Rope’s End
by
I
A round moon flooded the thickets with gold and inky shadows. The night was hot, poisonous with the scent of blossoms and of rotting tropic vegetation. It was that breathless, overpowering period between the seasons when the trades were fitful, before the rains had come. From the Caribbean rose the whisper of a dying surf, slower and fainter than the respirations of a sick man; in the north the bearded, wrinkled Haytian hills lifted their scowling faces. They were trackless, mysterious, darker even than the history of the island.
Beneath a thatched roof set upon four posts was a table, spread with food, and on it a candle burned steadily. No wind came out of the hot darkness; the flame rose straight and unwavering. Under a similar thatched shed, a short distance away, a group of soldiers were busy around a smoldering cook-fire. There were other huts inside the jungle clearing, through the dilapidated walls of which issued rays of light and men’s voices.
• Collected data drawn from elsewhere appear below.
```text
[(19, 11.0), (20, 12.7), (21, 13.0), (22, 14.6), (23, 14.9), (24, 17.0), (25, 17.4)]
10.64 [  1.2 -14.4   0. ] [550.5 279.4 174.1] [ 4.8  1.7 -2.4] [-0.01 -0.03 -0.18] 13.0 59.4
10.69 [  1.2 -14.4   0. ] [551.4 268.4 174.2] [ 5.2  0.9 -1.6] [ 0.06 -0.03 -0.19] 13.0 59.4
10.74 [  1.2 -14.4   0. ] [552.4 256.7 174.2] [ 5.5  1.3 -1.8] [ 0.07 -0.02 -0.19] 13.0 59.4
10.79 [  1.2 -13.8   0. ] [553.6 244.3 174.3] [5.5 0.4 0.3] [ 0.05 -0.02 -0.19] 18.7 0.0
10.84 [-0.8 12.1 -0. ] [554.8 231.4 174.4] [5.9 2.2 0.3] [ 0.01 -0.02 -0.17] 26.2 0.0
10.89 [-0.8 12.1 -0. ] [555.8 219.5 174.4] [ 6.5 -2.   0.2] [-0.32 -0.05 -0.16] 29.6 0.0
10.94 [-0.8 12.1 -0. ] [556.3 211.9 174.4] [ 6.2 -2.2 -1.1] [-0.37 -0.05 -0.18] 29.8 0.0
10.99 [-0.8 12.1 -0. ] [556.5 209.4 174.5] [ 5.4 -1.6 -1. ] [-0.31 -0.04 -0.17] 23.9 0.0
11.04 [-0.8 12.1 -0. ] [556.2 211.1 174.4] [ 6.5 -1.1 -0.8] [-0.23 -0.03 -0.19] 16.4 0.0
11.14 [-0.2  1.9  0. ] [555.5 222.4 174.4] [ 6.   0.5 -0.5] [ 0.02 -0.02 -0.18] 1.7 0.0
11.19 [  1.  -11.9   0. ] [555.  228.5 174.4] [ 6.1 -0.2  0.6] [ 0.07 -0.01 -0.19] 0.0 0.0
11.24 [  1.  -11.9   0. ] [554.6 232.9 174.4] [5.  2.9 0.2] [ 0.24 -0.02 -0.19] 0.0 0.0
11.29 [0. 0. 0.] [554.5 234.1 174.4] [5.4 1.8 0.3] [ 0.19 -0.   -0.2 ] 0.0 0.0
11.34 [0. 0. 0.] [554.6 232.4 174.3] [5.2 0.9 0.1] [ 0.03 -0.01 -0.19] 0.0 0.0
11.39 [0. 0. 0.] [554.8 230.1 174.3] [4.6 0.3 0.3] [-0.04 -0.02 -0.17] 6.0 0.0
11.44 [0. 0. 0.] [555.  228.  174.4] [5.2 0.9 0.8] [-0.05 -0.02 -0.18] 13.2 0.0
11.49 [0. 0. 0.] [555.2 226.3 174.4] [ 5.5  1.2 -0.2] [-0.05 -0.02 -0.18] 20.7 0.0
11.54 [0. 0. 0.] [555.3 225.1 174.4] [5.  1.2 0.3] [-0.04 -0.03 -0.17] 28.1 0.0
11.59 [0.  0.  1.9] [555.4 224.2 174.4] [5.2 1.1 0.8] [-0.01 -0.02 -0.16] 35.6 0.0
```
Petithomme Laguerre, colonel of tirailleurs, in the army of the Republic, wiped the fat of a roasted pig from his lips with the back of his hand. Using his thumb-nail as a knife-blade, he loosened a splinter from the edge of the rickety wooden table, fashioned it into a toothpick, then laid himself back in a grass hammock. He had expected to find rum in the house of Julien Rameau, but either there had been none or his brave soldiers had happened upon it; at any rate, supper had been a dry meal–only one of several disappointments of the day. The sack of the village had not been at all satisfactory to the colonel; one yellow woman dead, a few prisoners, and some smoldering ruins–surely there was no profit in such business.
Reclining at ease, he allowed himself to admire his uniform, a splendid creation of blue and gold which had put him to much pains and expense. It had arrived from Port au Prince barely in time to be of service in the campaign. As for the shoes, they were not so satisfactory. Shoes of any sort, in fact, cramped Colonel Petithomme Laguerre’s feet, and were refinements of fashion to which he had never fully accustomed himself. He wore them religiously, in public, for a colonel who would be a general must observe the niceties of military deportment, even in the Haytian army, but now he kicked them off and exposed his naked yellow soles gratefully.
On three sides of the clearing were thickets of guava and coffee trees, long since gone wild. A ruined wall along the beach road, a pair of bleaching gate-posts, a moldering house foundation, showed that this had once been the site of a considerable estate.
These mute testimonials to the glories of the French occupation are common in Hayti, but since the blacks rose under Toussaint l’Ouverture they have been steadily disappearing; the greedy fingers of the jungle have destroyed them bit by bit; what were once farms and gardens are now thickets and groves; in place of stately houses there are now nothing but miserable hovels. Cities of brick and stone have been replaced by squalid villages of board and corrugated iron, peopled by a shrill-voiced, quarreling race over which, in grim mockery, floats the banner of the Black Republic inscribed with the motto, “Liberty, Equality, Fraternity.”
Once Hayti was called the “Jewel of the Antilles” and boasted its “Little Paris of the West,” but when the black men rose to power it became a place of evil reputation, a land behind a veil, where all things are possible and most things come to pass. In place of monastery bells there sounds the midnight mutter of voodoo drums; the priest has been succeeded by the “papaloi,” the worship of the Virgin has changed to that of the serpent. Instead of the sacramental bread and wine men drink the blood of the white cock, and, so it is whispered, eat the flesh of “the goat without horns.”